Local newspaper editors raise new fears after Leveson
Local newspapers were fighting for their very lives even before Lord Leveson set out his recommendations for press regulation in the wake of the phone-hacking scandal.
The internet has not only deprived them of readers because of the rival attractions of local micro blogs, social networking sites and community e-journalists, it has also hit their once-lucrative classified ads.
Stoke-on-Trent is an area with a particularly powerful sense of its own identity. But even here, the circulation of the daily paper The Sentinel has plunged by almost half in 10 years: from an average daily readership of 78,878 in 2002 to 43,814 in 2012, according to the Audit Bureau of Circulations.
It's a similar story for local papers right across our region.
So the possibility that Leveson could have a disproportionately heavy impact on them is just about the last thing the industry needs.
What is more, our local thunderers were largely innocent of the high-profile transgressions that dragged some of the national tabloids into disrepute.

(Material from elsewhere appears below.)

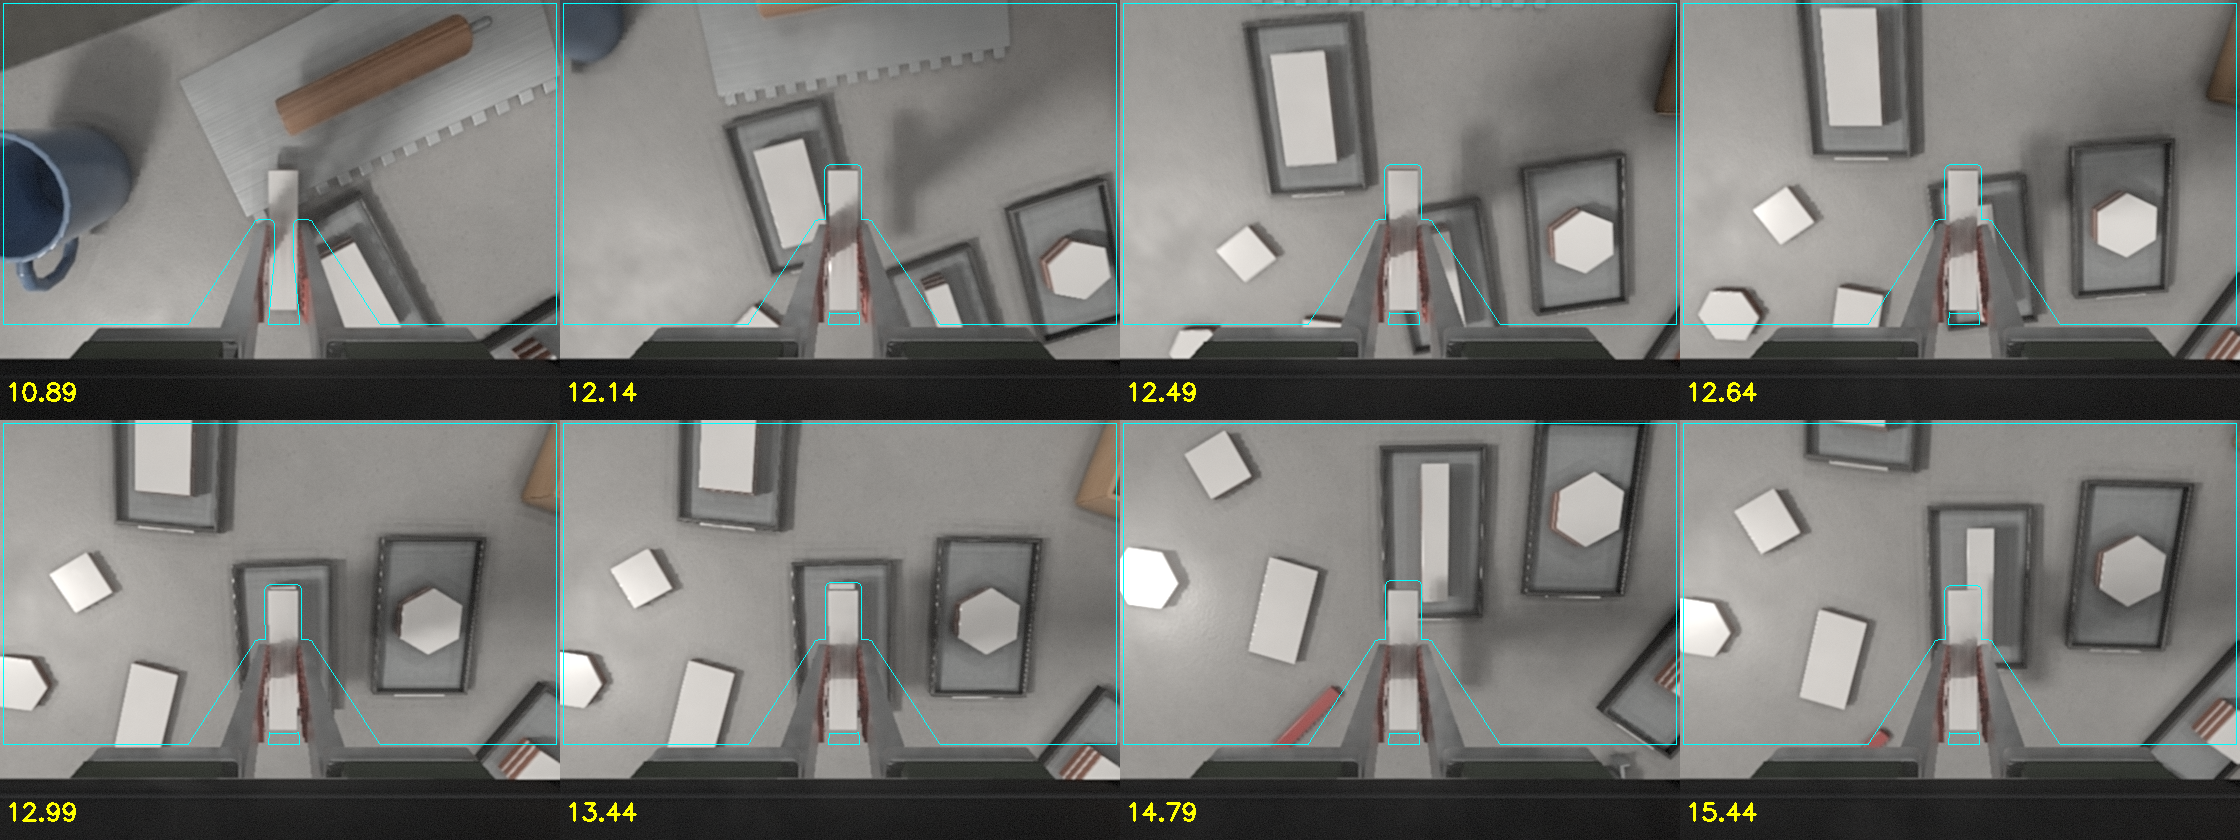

Lord Leveson himself said: "Although accuracy and similar complaints are made against local newspapers, the criticisms of culture, practices and ethics of the press in this inquiry do not affect them. On the contrary, they have been much praised."

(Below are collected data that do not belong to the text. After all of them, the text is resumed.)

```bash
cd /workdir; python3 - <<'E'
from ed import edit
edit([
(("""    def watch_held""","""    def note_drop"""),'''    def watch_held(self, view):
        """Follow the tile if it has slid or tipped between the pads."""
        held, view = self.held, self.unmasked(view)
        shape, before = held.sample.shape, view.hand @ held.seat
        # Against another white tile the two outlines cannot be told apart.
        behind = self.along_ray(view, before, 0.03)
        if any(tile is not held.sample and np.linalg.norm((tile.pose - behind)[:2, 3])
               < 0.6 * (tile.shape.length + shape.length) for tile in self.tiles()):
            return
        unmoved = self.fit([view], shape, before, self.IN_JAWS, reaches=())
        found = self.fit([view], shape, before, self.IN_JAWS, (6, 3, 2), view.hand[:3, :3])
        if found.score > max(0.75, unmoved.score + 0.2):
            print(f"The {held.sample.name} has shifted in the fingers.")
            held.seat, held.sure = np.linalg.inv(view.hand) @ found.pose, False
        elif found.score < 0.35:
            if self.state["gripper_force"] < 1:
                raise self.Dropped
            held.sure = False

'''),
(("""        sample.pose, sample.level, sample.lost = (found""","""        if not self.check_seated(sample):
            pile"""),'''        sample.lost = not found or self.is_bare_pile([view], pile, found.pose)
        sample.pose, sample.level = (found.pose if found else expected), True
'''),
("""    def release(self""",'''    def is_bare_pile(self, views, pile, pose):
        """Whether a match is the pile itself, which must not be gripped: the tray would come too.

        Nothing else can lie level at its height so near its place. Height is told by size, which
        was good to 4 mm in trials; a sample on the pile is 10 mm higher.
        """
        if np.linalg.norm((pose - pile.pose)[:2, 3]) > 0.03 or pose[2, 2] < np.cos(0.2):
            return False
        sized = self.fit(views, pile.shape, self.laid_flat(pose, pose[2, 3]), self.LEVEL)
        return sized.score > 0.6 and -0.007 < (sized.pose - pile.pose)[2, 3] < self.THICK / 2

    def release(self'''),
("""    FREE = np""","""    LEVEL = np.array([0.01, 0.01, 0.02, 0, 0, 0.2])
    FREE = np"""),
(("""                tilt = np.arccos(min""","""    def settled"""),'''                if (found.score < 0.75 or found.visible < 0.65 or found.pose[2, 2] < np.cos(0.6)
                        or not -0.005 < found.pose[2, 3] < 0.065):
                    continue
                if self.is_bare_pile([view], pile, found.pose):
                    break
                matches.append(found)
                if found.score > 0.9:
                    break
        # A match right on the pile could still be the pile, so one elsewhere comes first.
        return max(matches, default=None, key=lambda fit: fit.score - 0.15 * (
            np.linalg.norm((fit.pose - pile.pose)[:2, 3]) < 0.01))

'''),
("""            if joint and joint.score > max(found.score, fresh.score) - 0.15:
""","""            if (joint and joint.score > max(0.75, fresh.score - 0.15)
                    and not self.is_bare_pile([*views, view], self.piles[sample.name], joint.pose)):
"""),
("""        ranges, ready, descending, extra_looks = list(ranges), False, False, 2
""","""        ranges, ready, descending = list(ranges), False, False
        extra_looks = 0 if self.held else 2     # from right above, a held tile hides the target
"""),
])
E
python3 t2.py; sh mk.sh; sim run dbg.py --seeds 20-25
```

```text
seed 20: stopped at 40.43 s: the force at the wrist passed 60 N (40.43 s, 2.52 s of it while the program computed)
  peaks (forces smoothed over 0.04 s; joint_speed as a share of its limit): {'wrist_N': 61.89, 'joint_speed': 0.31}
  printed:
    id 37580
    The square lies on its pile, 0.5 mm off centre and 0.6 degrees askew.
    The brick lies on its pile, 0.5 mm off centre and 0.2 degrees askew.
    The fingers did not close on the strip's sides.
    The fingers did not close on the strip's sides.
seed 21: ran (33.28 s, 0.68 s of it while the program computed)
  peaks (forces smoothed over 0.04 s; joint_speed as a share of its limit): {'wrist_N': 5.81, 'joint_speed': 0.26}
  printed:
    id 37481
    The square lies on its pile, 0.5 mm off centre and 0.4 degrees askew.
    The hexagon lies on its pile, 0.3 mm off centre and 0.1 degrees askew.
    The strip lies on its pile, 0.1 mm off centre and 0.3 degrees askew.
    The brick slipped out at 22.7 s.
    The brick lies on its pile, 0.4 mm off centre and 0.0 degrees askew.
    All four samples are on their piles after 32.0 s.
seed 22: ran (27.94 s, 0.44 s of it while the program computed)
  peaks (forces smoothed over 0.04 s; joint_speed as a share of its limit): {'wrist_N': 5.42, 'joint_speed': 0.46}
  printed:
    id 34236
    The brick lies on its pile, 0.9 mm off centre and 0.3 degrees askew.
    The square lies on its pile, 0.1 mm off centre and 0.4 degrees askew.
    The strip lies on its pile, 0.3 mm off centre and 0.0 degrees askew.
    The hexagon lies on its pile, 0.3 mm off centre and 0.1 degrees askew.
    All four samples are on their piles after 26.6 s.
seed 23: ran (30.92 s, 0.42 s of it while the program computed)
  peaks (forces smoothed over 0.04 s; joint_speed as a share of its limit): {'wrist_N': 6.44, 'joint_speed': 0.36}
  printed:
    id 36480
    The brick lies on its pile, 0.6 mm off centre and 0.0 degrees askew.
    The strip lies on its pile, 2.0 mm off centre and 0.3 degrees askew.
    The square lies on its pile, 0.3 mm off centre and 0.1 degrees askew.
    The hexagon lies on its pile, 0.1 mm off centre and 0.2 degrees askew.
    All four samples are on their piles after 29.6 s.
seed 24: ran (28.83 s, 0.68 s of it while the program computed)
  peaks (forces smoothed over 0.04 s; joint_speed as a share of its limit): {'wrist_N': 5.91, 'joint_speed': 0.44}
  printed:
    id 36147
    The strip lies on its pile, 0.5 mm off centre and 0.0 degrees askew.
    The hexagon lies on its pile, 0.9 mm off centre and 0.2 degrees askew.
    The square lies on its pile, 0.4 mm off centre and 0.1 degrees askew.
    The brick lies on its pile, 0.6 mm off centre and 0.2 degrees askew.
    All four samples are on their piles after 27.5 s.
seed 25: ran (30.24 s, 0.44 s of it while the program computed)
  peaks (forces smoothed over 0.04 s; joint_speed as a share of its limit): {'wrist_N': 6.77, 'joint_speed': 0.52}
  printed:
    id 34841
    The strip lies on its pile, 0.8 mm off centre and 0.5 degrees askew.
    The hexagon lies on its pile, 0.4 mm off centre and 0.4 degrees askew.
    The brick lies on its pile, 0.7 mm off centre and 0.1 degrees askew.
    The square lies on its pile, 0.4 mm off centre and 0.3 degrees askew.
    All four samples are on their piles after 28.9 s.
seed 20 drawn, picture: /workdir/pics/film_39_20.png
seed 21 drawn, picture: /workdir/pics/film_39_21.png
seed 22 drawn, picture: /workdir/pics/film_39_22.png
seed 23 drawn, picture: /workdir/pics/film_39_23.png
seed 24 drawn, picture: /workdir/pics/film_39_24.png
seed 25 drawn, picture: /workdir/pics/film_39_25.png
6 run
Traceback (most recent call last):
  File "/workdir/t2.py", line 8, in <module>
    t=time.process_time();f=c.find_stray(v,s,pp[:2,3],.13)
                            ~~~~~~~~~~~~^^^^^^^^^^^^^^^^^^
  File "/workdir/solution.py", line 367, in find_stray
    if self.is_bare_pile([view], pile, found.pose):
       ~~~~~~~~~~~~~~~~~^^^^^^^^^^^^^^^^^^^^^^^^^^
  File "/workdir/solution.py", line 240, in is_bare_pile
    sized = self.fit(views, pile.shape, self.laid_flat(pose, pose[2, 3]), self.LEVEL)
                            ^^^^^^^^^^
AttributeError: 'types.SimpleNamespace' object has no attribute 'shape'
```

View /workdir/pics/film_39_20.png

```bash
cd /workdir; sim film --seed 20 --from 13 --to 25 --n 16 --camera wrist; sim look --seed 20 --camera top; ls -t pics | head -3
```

And yet, local newspapers would be no less subject than their national counterparts to scrutiny by the independent regulator proposed by the government after Leveson, which would have powers to impose fines of up to £1m.
So far, the debate has focused almost exclusively on the conduct and freedom of the national press. But in a recent editorial The Sentinel warned: "The fact that the new regulation may well bring expensive adjudication panels and time-consuming third-party complaints is equally frightening.
"In his infamous report last November, Lord Leveson wrote warmly about the important role local papers play at the heart of their communities. Unfortunately there appears to be little sign of fine actions to match the noble lord's fine words."
We'll have more on this in this weekend's Sunday Politics from 11:00 on BBC One Midlands on Sunday 7 July 2013.
Our BBC Stoke political reporter Phil McCann will be hearing the conflicting opinions of Richard Bowyer, the editor of The Sentinel, and Natalie Fenton from Hacked Off, whose campaign continues to exert a strong influence over public opinion - they say papers who have nothing to hide have nothing to fear.
In a world full of unintended consequences, let's leave the last word about local papers with Lord Leveson himself.
"Their demise would be a huge setback for communities [where they report on local politics, occurrences in the local courts, local sports and the like] and would be a real loss to our democracy."